Treasa Edmond:Well you could take it with you and be done with that section and then move on, but you Are you not fully focused in that moment. So it really makes sense. I think that actually came from my grandma too. I love that. I love the idea, I've always loved analogies and I think that storytelling is so much a part of what I do. And storytelling works because you find something that is a commonality that people can put themselves in that situation and see it. So everyone read don't just have the soup. That's pretty important, all right, so they can find your book. Are there any other resources or any tidbits of information that you would leave people with?
Alan Heymann:Sure, so I'm pretty active on LinkedIn. Folks can easily find me there. My website is peacefuldirectioncom. I have an email newsletter and a blog post that I send out once a month, so that's a sign up that you can do over there and that's the best way to get in touch with me, find out what I'm all about, learn about the services that I offer and figure out what next steps would be if you're looking for a coach or know somebody who is. The other thing is I have a free resource library on my website, so I've cultivated a list of links to magazine articles, podcasts, videos on issues that come up frequently in leadership coaching that I've experienced with my clients, so I've shared with you. I was a journalism major. I worked in communications for many years, and what I'm often telling people is that makes me an expert in absolutely nothing.
Treasa Edmond:So I but it makes you a curator of information.
Alan Heymann:That's exactly right. So I'm a generalist, to end all generalists, and what that means is I know where the experts are. So one of the things I bring to my clients and, in fact, to the world, through my website is, if you want the best thinking on delegation, time management, managing up, it's all there and I came up with none of that. I just found it and put it aside for you.
Treasa Edmond:No, we may be kindred spirits. I'm a curator of knowledge and a facilitator of knowledge as well. It's one of my favorite things to do, so I will make sure the links to all of those are in the show notes For all of you listening. Go check out, alan, and absorb some of these resources. I know I will be One last question.
Alan Heymann:Yes.
Treasa Edmond:Are you ready?
Alan Heymann:So ready.
Treasa Edmond:What advice would you give to service providers or small business owners who are looking to create lasting, successful partnerships with their clients?
Alan Heymann:I would say the key to creating lasting and successful partnerships with your clients is to understand that you don't have to do it all by yourself. There are wonderful people in similar work or in adjacent work that you can seek out who will help you, and you're probably not the first and only person to do this type of work. So don't feel like you're tempted to reinvent the wheel every single time on a type of project, on a procedure, on a piece of content or on a process. Benefit from the wisdom of those who have come before you, and you will be so much further ahead than having to try to figure all of this stuff out by yourself, because there's a lot, and honestly, I think podcasts like this are a great first step in that direction.
Treasa Edmond:They really are, and that is solid gold from Alan.

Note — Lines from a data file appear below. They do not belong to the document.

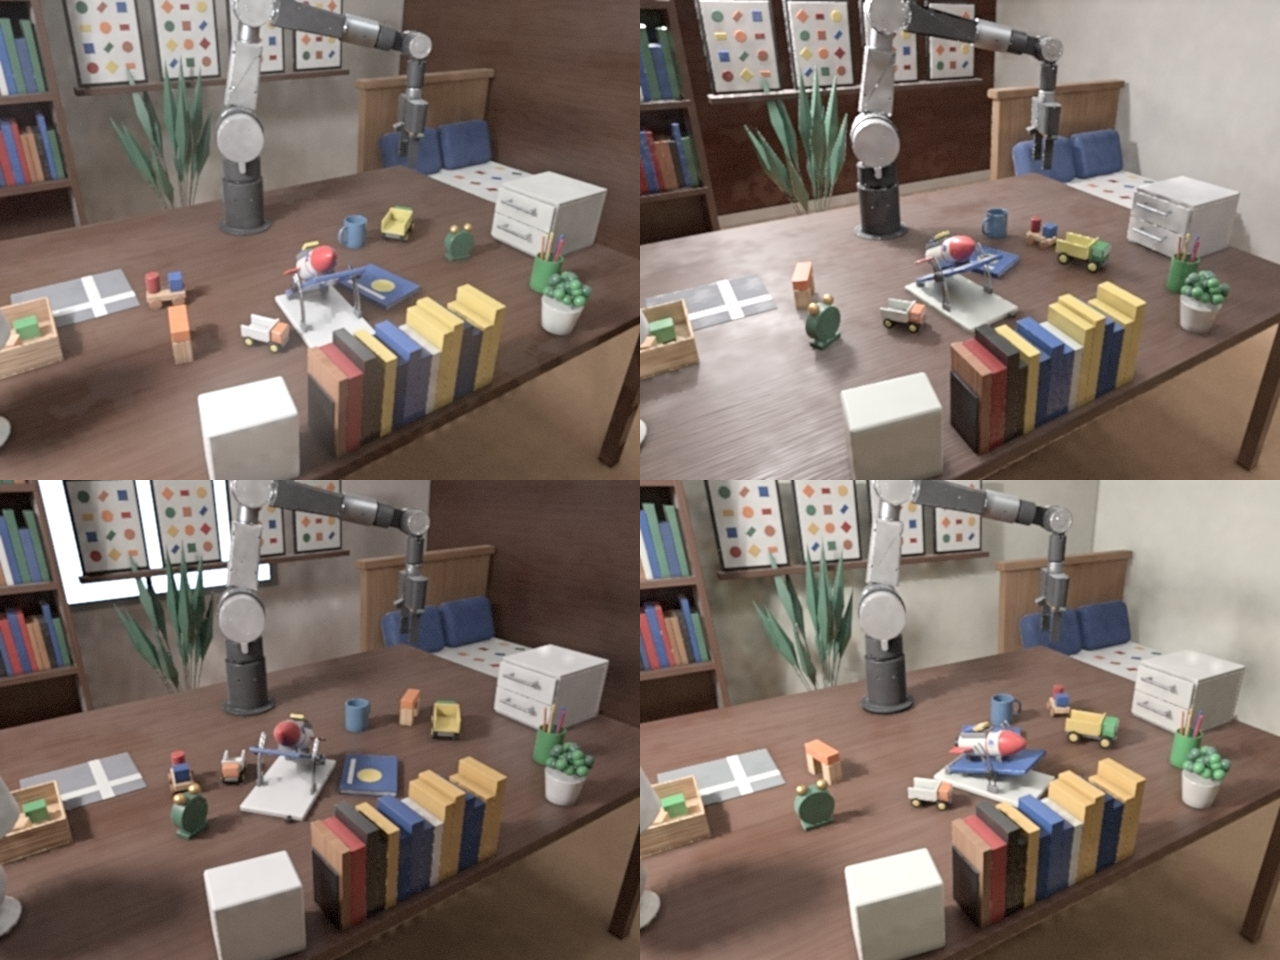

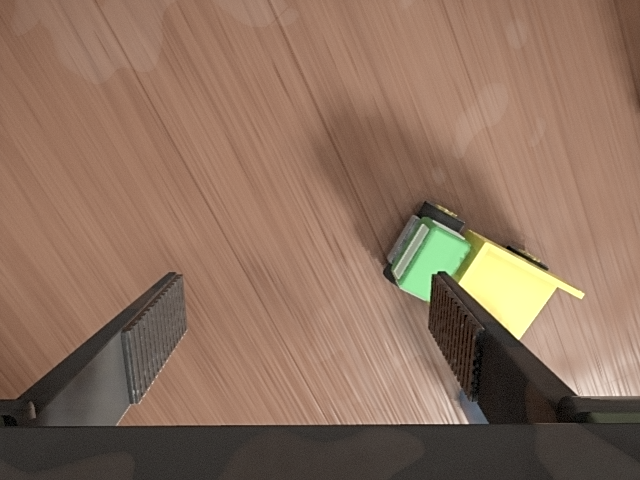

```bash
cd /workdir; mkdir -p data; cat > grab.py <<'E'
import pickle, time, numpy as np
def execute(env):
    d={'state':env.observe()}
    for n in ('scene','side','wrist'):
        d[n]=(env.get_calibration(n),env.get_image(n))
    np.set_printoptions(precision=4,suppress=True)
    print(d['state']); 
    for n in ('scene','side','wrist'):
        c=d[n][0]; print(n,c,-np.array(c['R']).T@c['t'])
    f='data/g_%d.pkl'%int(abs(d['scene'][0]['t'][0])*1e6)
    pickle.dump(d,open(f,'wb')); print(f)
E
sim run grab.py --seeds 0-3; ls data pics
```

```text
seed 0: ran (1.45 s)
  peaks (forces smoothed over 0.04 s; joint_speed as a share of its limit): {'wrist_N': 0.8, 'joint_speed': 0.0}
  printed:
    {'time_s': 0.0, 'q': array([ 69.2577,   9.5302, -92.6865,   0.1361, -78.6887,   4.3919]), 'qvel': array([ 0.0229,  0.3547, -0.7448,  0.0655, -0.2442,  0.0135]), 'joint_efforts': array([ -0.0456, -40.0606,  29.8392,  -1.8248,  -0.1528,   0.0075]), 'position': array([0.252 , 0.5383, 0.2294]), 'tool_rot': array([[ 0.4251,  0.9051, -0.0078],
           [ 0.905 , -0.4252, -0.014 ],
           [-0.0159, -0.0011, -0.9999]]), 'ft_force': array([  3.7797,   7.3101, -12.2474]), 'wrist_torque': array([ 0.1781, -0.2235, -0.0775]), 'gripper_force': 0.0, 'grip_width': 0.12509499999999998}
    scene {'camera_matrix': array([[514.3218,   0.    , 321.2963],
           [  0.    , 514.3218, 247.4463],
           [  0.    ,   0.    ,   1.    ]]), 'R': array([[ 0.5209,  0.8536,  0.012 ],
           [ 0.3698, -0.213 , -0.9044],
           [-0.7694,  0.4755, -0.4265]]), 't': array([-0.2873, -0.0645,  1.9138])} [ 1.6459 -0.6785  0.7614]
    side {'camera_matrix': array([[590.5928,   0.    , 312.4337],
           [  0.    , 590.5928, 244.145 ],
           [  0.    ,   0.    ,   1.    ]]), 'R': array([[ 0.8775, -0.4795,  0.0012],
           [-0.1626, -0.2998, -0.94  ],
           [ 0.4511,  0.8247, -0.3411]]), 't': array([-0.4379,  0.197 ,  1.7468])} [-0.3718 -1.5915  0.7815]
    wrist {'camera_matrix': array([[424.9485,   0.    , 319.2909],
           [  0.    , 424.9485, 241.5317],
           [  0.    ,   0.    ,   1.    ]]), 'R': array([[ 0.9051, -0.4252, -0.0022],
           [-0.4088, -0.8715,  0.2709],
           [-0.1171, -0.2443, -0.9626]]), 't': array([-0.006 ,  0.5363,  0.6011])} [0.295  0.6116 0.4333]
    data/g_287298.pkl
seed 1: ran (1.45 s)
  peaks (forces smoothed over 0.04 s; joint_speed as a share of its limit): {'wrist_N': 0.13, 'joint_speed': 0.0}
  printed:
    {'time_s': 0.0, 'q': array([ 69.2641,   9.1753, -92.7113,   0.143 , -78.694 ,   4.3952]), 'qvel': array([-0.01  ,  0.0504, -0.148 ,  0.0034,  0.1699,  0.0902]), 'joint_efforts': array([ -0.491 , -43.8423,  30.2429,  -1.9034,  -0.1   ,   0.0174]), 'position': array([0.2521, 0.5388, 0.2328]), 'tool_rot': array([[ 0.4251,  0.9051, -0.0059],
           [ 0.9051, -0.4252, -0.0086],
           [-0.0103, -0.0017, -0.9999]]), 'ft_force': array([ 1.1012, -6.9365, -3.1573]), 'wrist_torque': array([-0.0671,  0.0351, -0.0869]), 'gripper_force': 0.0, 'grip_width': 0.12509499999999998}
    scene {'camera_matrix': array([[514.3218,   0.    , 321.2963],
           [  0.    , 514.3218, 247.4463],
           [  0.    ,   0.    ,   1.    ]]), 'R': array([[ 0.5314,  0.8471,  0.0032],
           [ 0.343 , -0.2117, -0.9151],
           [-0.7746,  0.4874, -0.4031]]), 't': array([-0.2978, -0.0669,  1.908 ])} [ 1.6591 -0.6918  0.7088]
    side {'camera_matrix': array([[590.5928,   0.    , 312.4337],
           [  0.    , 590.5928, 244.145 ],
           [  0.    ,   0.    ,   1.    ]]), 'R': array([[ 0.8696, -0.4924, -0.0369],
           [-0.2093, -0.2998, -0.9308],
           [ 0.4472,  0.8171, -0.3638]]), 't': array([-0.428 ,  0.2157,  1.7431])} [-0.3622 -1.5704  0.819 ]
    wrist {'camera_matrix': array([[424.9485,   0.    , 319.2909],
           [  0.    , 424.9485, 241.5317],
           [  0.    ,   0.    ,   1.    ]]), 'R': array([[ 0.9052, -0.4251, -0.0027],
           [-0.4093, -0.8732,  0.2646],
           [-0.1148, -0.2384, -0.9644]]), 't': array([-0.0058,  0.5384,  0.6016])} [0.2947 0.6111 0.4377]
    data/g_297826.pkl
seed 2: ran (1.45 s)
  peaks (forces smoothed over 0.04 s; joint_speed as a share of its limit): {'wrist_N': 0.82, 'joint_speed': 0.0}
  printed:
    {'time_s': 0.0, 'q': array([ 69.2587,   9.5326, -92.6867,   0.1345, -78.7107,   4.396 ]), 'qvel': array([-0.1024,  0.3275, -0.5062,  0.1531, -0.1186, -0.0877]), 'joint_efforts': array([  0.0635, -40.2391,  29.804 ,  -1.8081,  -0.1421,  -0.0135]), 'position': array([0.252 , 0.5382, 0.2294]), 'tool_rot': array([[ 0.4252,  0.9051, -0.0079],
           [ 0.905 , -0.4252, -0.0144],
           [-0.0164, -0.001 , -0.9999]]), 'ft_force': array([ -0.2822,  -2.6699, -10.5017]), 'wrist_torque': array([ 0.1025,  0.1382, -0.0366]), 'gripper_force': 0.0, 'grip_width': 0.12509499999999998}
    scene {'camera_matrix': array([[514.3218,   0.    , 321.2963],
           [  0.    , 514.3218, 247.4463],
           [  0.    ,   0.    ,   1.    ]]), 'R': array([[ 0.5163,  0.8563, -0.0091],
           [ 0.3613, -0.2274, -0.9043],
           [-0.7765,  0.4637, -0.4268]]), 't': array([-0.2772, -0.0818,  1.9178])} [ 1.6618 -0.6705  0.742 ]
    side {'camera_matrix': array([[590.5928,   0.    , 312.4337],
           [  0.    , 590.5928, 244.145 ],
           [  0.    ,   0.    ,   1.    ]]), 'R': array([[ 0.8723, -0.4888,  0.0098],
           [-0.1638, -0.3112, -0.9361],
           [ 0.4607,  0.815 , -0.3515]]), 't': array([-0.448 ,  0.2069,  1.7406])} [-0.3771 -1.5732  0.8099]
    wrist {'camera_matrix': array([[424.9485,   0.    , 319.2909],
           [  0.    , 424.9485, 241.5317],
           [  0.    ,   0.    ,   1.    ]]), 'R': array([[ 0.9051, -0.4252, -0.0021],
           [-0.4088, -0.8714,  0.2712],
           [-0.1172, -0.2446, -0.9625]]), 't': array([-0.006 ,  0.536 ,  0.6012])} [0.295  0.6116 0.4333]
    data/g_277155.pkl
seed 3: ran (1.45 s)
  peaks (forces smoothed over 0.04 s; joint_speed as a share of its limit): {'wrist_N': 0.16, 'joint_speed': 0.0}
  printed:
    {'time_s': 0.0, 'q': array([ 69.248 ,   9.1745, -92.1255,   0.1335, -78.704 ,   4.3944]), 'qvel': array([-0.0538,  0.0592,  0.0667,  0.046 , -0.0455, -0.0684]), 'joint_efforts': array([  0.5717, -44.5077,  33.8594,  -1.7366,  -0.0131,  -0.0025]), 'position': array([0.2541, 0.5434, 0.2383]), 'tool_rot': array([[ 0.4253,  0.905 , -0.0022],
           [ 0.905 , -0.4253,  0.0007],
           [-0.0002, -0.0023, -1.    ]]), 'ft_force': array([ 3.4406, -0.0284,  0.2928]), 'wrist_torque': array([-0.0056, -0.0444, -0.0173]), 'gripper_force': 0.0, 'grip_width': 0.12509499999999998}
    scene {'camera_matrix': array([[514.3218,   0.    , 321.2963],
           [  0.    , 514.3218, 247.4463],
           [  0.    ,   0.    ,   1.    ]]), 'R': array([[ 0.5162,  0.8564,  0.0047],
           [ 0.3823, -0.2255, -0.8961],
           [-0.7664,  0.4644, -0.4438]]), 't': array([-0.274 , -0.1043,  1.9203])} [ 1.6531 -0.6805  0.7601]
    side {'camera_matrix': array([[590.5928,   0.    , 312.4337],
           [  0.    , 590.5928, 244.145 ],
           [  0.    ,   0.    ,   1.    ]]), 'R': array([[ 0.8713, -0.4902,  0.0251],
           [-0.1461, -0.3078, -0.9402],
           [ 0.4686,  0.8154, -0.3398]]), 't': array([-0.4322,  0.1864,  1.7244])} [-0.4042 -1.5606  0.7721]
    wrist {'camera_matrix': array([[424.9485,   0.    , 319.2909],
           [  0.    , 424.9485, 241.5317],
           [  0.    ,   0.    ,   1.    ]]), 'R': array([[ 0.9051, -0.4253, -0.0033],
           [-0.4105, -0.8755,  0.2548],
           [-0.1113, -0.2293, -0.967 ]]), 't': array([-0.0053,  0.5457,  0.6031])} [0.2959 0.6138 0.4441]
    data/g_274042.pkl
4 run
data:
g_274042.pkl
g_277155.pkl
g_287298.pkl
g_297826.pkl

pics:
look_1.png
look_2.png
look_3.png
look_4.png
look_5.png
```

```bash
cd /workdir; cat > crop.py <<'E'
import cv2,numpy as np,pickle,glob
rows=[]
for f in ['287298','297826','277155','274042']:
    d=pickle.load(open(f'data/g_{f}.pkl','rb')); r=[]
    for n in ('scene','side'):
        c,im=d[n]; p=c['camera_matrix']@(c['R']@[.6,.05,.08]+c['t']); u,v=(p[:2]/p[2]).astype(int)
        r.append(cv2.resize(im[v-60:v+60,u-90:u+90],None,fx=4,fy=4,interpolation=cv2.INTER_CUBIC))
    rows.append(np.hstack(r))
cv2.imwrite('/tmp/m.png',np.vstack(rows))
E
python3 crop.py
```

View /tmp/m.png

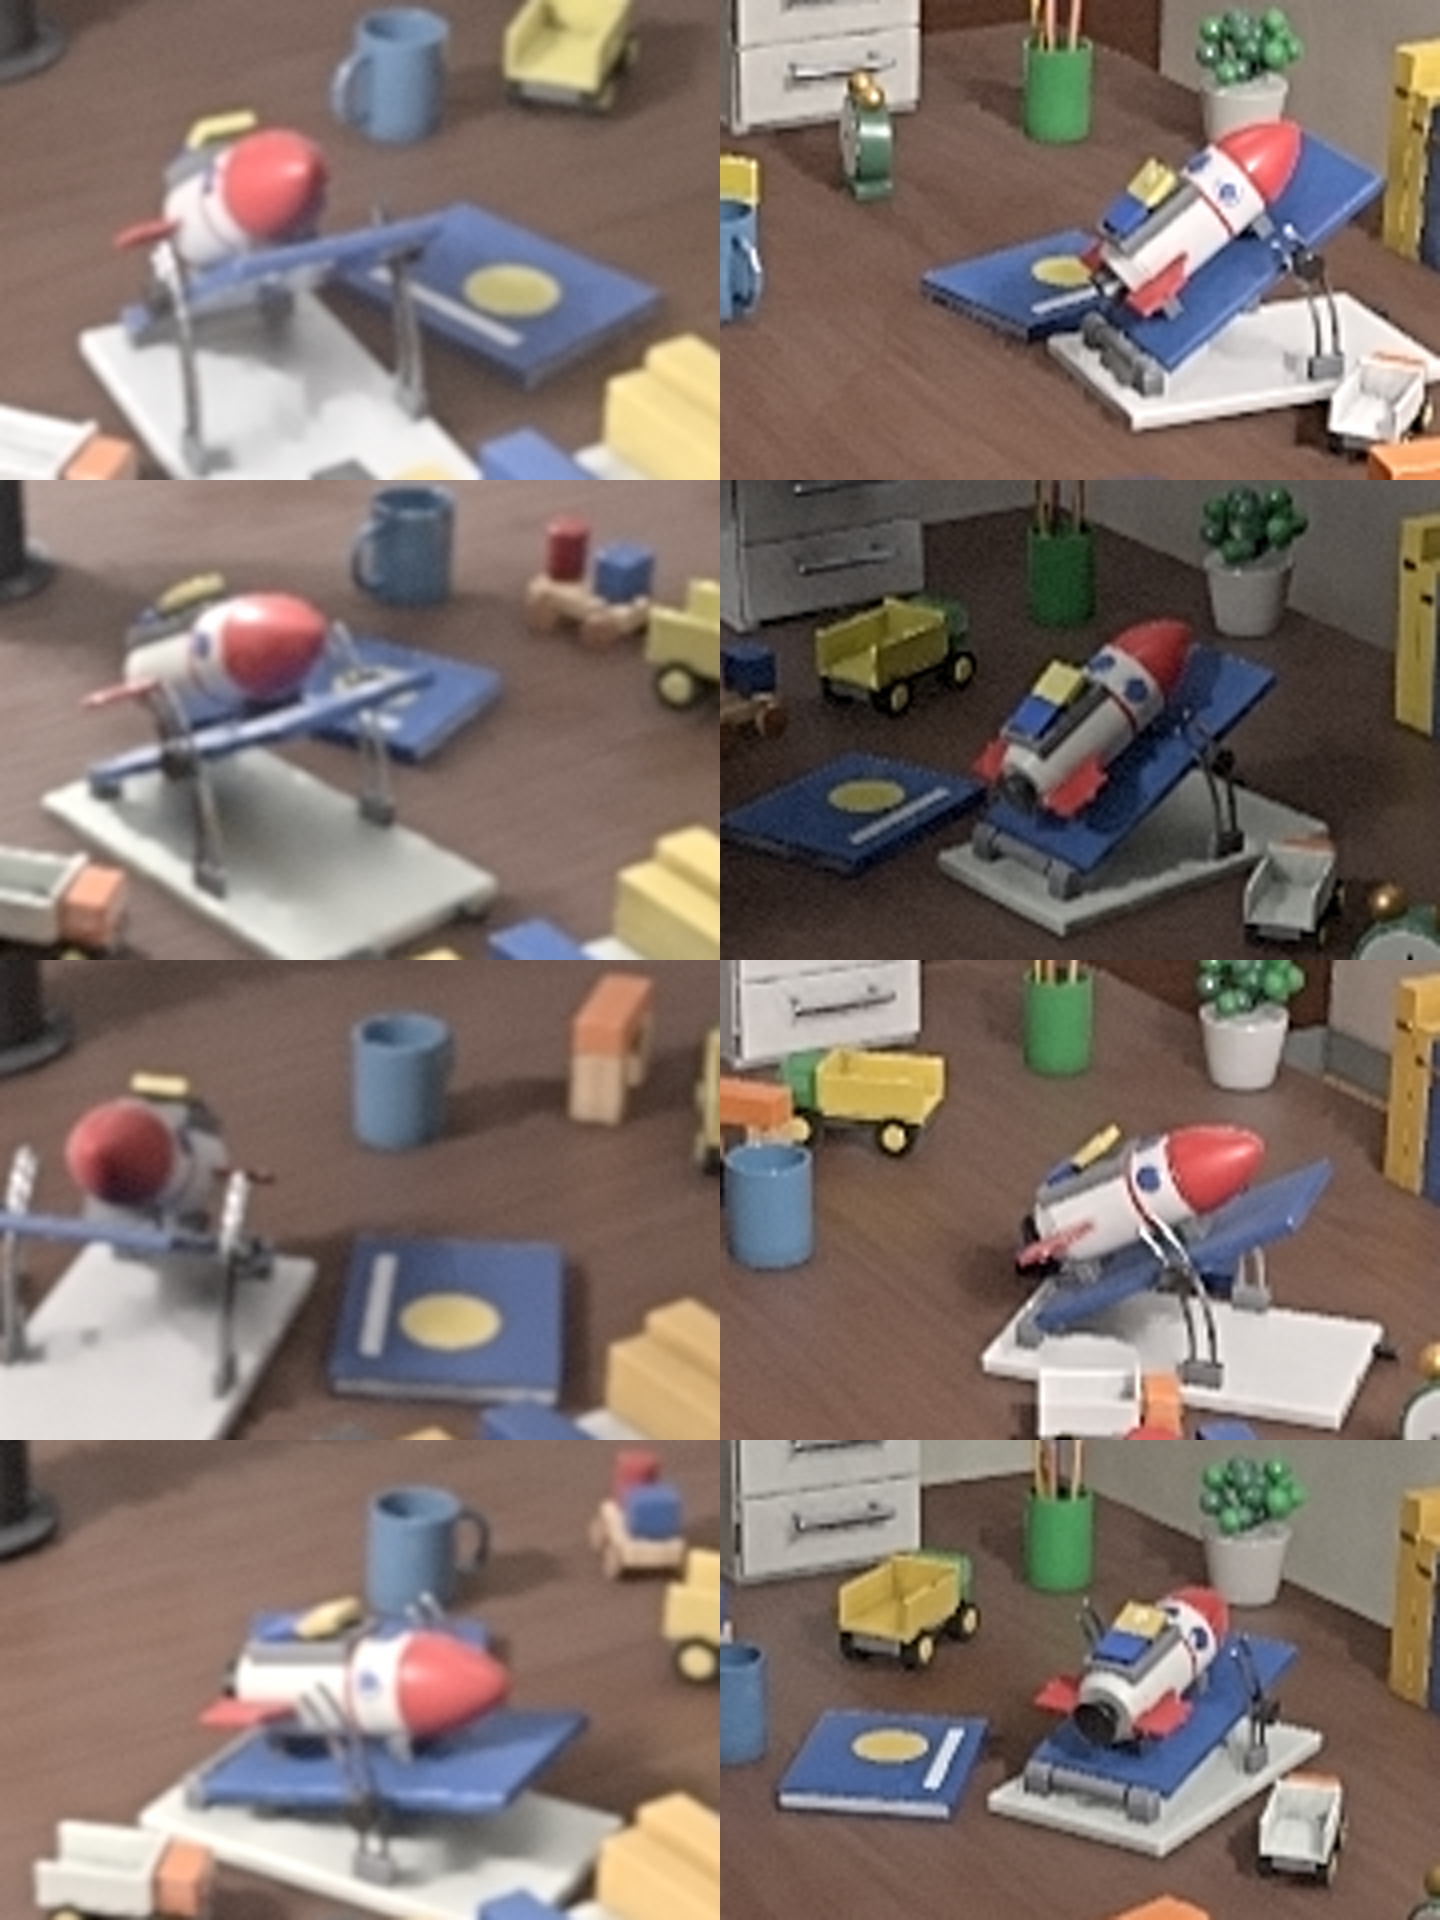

People Go back, rewind it a few seconds and listen to that answer again. Do not think that you have to do everything by yourself. Do not try to reinvent the wheel all of the time and take advantage of the knowledge of the people who have come before. Seek them out, form relationships, do all of that stuff. Alan, thank you so much for being here with us this week. They're so much great information. I hope everyone listens to every episode at least twice.
Alan Heymann:Teresa, thank you so much. It's been great spending time with you and your listeners and I hope we get to do it again.
Treasa Edmond:I'm sure we will Thank you so much.